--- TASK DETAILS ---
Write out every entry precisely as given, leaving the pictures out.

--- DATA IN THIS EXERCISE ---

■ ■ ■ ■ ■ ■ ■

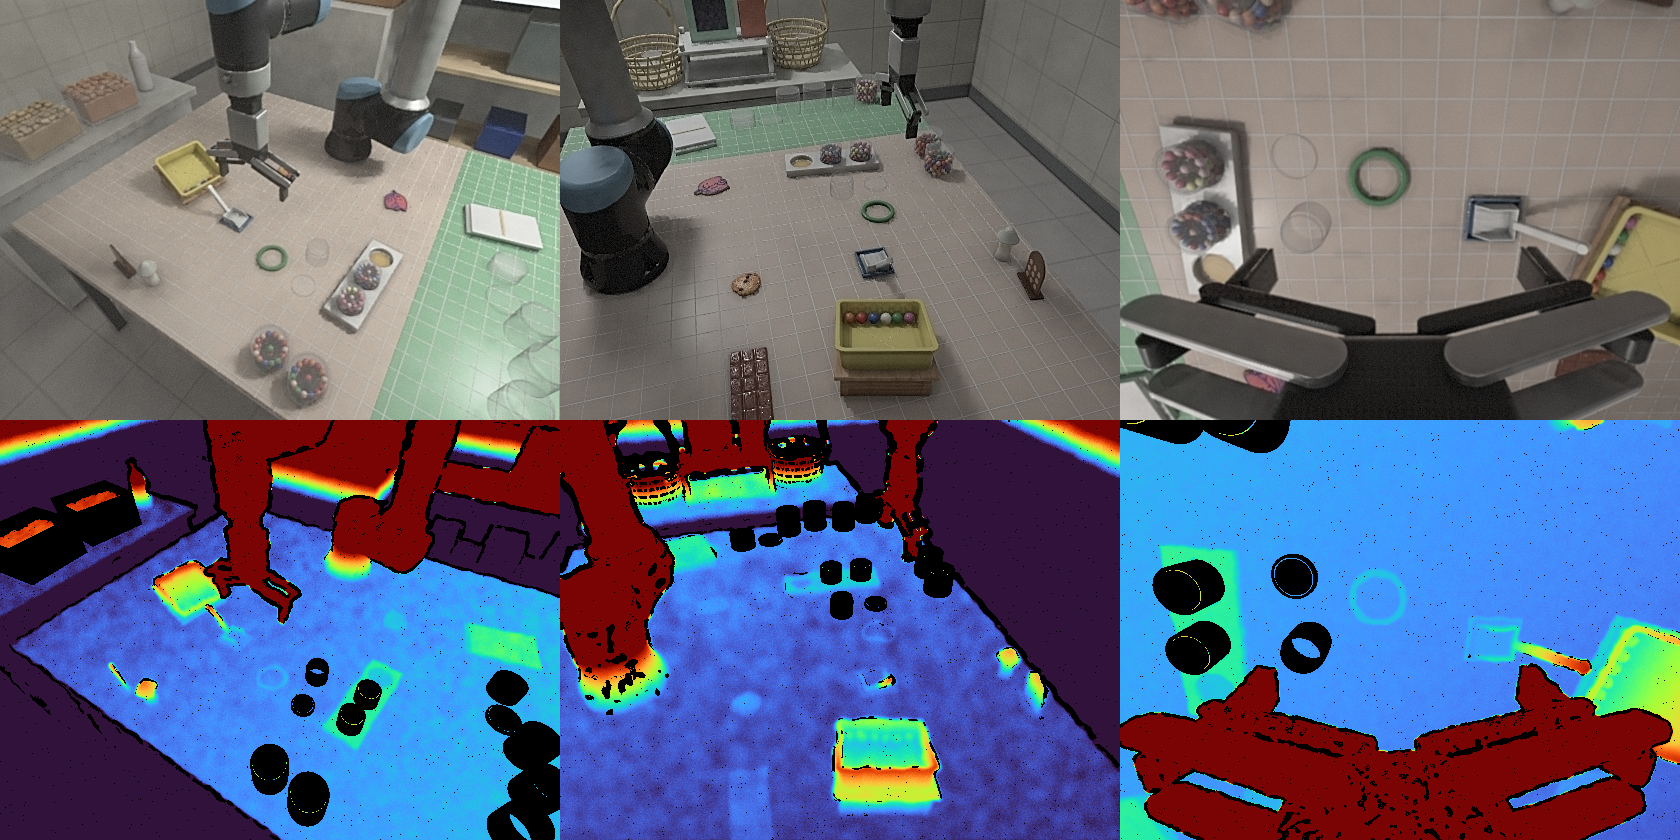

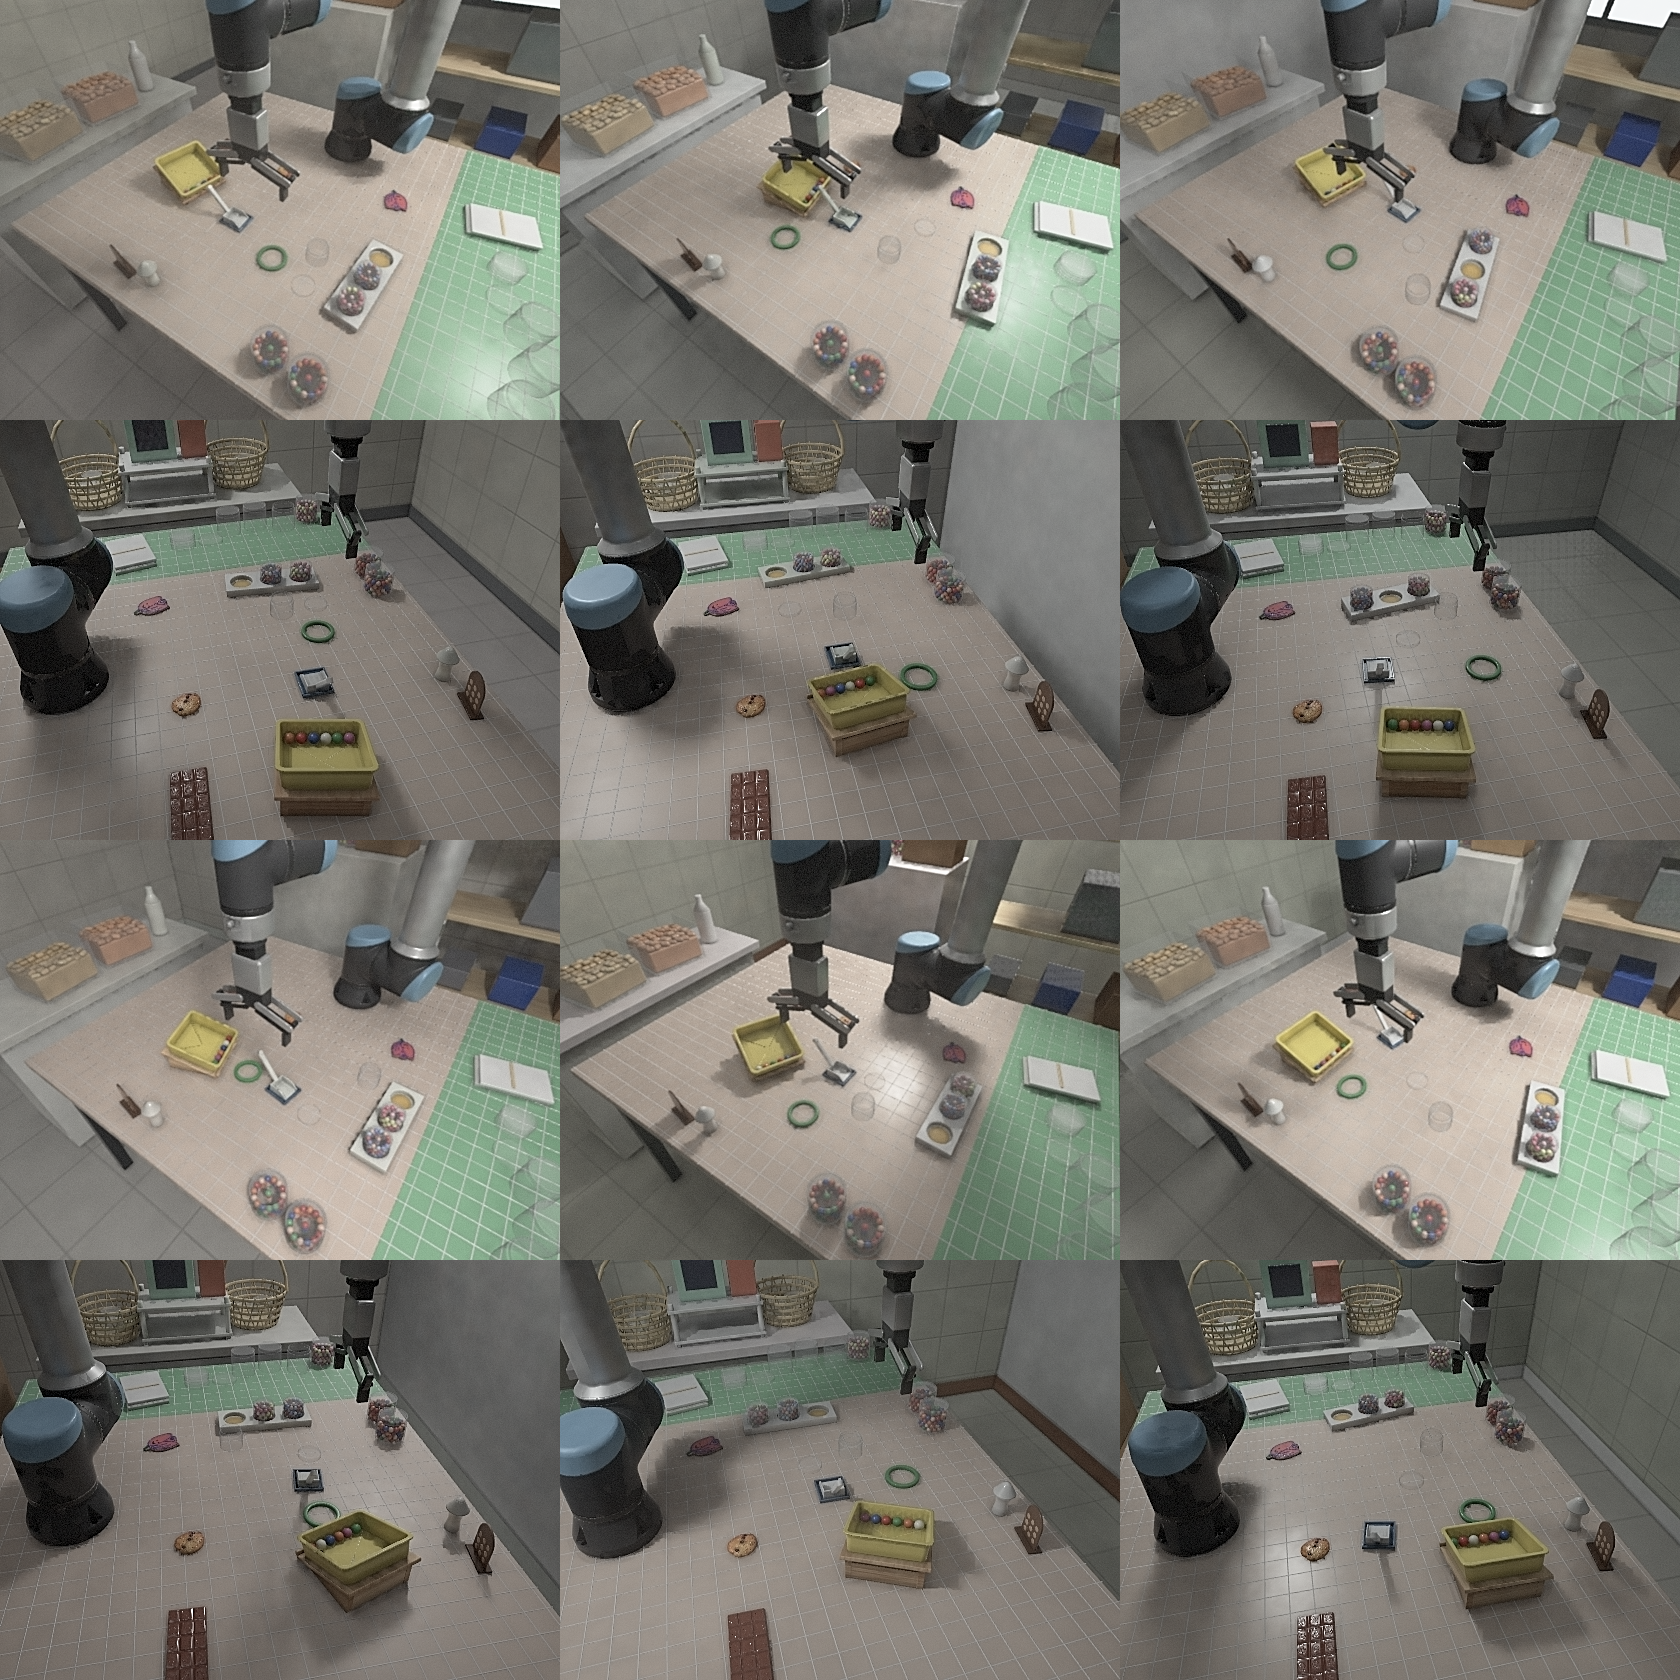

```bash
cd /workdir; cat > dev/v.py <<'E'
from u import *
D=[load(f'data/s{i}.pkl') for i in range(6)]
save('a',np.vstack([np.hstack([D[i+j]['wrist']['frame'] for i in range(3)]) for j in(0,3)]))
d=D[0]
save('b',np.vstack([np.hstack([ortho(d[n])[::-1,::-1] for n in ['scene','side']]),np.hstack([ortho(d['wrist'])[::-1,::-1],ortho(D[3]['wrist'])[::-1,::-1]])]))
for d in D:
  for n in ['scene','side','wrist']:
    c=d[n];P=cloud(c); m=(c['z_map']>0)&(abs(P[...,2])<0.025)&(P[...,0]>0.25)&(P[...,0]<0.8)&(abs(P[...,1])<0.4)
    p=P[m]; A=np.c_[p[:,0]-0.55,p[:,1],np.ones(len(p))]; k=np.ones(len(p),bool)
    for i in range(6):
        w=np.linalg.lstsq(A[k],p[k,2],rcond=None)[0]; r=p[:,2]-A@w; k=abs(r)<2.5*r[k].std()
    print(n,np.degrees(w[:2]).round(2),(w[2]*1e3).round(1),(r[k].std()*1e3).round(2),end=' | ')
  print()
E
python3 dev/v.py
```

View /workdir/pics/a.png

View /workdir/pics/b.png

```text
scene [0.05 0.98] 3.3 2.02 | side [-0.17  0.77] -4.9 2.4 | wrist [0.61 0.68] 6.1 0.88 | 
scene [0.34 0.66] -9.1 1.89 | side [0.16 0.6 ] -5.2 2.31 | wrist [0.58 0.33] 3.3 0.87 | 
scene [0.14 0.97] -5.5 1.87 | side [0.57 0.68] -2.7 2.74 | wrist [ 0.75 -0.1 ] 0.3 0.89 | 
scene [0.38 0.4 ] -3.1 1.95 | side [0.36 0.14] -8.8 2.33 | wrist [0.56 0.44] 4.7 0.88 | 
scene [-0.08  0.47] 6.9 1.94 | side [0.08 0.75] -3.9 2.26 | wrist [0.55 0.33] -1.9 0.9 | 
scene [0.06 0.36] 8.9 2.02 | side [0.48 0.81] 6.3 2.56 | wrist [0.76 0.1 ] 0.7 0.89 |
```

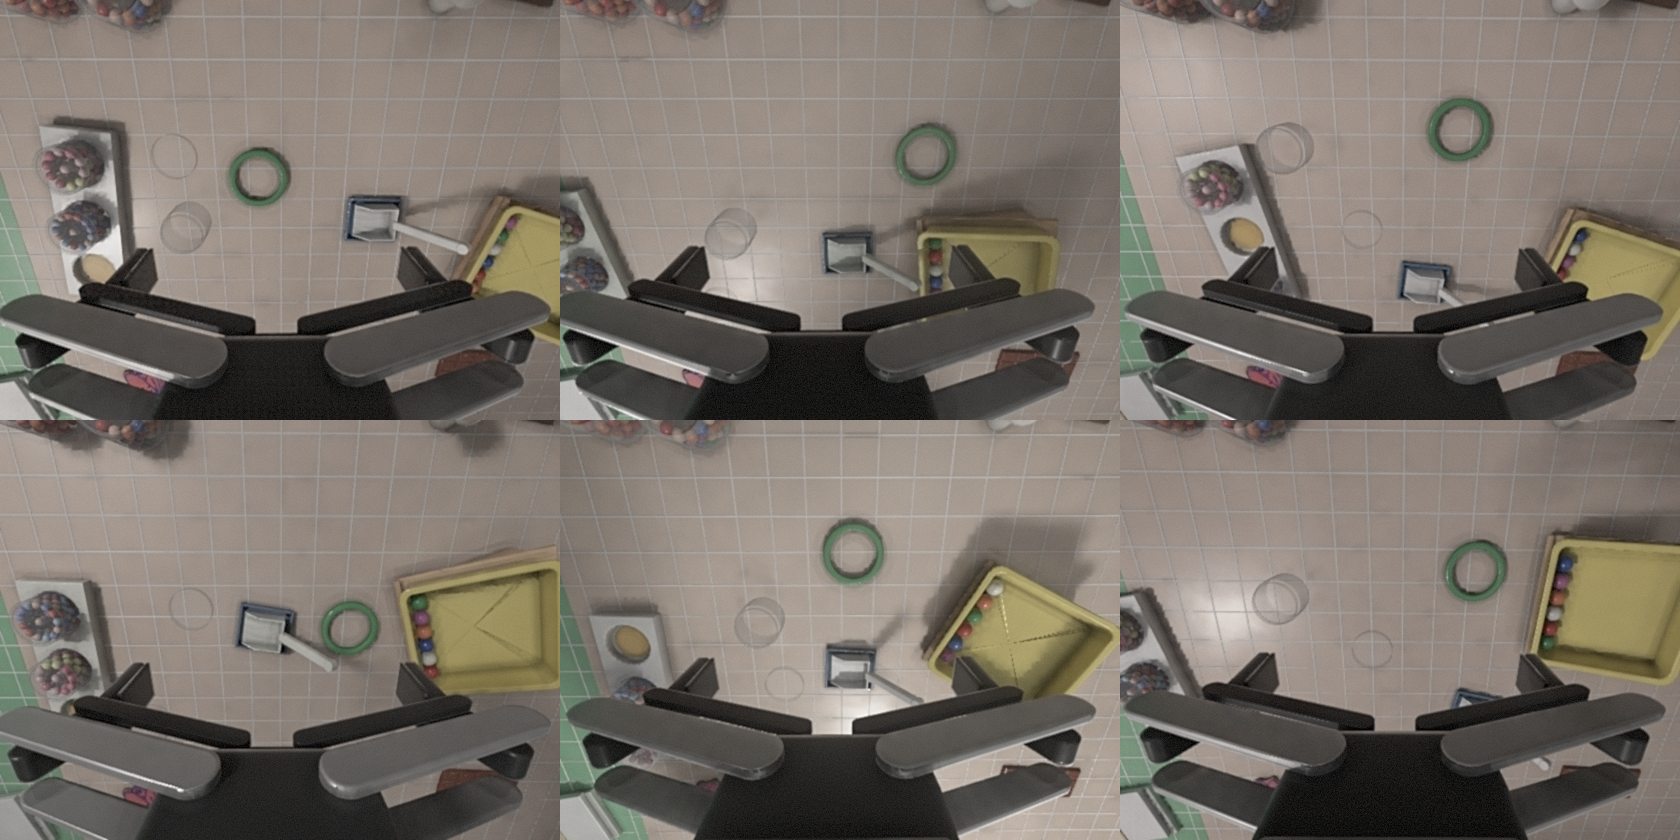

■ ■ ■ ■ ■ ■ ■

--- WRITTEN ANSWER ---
```bash
cd /workdir; cat > dev/v.py <<'E'
from u import *
D=[load(f'data/s{i}.pkl') for i in range(6)]
save('a',np.vstack([np.hstack([D[i+j]['wrist']['frame'] for i in range(3)]) for j in(0,3)]))
d=D[0]
save('b',np.vstack([np.hstack([ortho(d[n])[::-1,::-1] for n in ['scene','side']]),np.hstack([ortho(d['wrist'])[::-1,::-1],ortho(D[3]['wrist'])[::-1,::-1]])]))
for d in D:
  for n in ['scene','side','wrist']:
    c=d[n];P=cloud(c); m=(c['z_map']>0)&(abs(P[...,2])<0.025)&(P[...,0]>0.25)&(P[...,0]<0.8)&(abs(P[...,1])<0.4)
    p=P[m]; A=np.c_[p[:,0]-0.55,p[:,1],np.ones(len(p))]; k=np.ones(len(p),bool)
    for i in range(6):
        w=np.linalg.lstsq(A[k],p[k,2],rcond=None)[0]; r=p[:,2]-A@w; k=abs(r)<2.5*r[k].std()
    print(n,np.degrees(w[:2]).round(2),(w[2]*1e3).round(1),(r[k].std()*1e3).round(2),end=' | ')
  print()
E
python3 dev/v.py
```

View /workdir/pics/a.png

View /workdir/pics/b.png

```text
scene [0.05 0.98] 3.3 2.02 | side [-0.17  0.77] -4.9 2.4 | wrist [0.61 0.68] 6.1 0.88 | 
scene [0.34 0.66] -9.1 1.89 | side [0.16 0.6 ] -5.2 2.31 | wrist [0.58 0.33] 3.3 0.87 | 
scene [0.14 0.97] -5.5 1.87 | side [0.57 0.68] -2.7 2.74 | wrist [ 0.75 -0.1 ] 0.3 0.89 | 
scene [0.38 0.4 ] -3.1 1.95 | side [0.36 0.14] -8.8 2.33 | wrist [0.56 0.44] 4.7 0.88 | 
scene [-0.08  0.47] 6.9 1.94 | side [0.08 0.75] -3.9 2.26 | wrist [0.55 0.33] -1.9 0.9 | 
scene [0.06 0.36] 8.9 2.02 | side [0.48 0.81] 6.3 2.56 | wrist [0.76 0.1 ] 0.7 0.89 |
```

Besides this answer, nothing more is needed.